Glossier Instagram, Courtesy of Glossier
Glossier Instagram, Courtesy of Glossier

Sonsev: What key performance indicators do you measure to determine the success or failure of a marketing program?

Weiss: Our business model relies on selling products, but revenue growth and acquiring new customers are secondary to our mission of giving voice to beauty. We focus on experience first and business results second.

We see beauty as a powerful conduit for connection, and connection became our competitive advantage — 72% of millennials take product recommendations through content on Instagram and 70% of sales come from word-of-mouth organic connections.

We monitor where sales originate — social, stores or organic — and try to understand why. We also measure how many conversations both our gTeam editors and showroom editors engage in. If those metrics are strong, we know business results will follow.

Sonsev: As you go into physical retail with the opening of your new NY flagship store, are you taking a test and learn approach?

Weiss: We don’t think of retail as a massive growth channel for us, nor as a place for experimentation. It’s about putting down roots in NY and LA, as well as some temporary locations in other places.

The retail stores are a calculated, true representation of the Glossier brand and what the experience should be.
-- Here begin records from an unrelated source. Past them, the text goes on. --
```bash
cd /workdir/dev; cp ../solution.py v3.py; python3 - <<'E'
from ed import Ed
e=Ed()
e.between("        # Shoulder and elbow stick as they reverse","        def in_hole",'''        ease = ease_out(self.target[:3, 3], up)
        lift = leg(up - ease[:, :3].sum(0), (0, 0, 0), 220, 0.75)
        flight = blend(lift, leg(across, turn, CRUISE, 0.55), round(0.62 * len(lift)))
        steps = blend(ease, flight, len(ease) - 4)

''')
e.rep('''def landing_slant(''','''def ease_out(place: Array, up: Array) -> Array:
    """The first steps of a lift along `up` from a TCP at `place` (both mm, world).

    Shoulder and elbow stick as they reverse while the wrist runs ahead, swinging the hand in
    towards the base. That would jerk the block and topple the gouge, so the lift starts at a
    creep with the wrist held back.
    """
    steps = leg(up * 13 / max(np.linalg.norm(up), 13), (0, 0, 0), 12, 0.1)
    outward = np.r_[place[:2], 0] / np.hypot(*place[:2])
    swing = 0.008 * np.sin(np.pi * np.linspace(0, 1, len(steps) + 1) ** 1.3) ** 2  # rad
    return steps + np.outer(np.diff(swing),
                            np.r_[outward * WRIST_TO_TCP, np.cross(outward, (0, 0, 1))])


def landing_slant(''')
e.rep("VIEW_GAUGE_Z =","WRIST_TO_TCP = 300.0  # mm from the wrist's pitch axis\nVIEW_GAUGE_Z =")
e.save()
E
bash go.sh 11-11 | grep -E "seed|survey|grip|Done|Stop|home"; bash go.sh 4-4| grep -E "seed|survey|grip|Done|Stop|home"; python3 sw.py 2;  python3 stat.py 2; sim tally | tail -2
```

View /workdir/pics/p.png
We definitely take risks, but we analyze how it will impact the consumer experience before we do anything.

Glossier flagship store, courtesy of Glossier
Glossier flagship store, courtesy of Glossier

In our NY flagship store, there is no stationary place for transactions. Our customers come to get lost in an experience, trial and conversation. The showroom editors offer peer-to-peer recommendations. When you’re ready to buy, editors check you out on an iPad wherever you may be in the store. The product is then delivered from the sky via a conveyor belt. It’s a magical experience.

It takes an unconventional approach to build a customer-centric beauty brand like Glossier. Glossier has taken some risks to chart their own course and that seems to be paying off with complete customer devotion.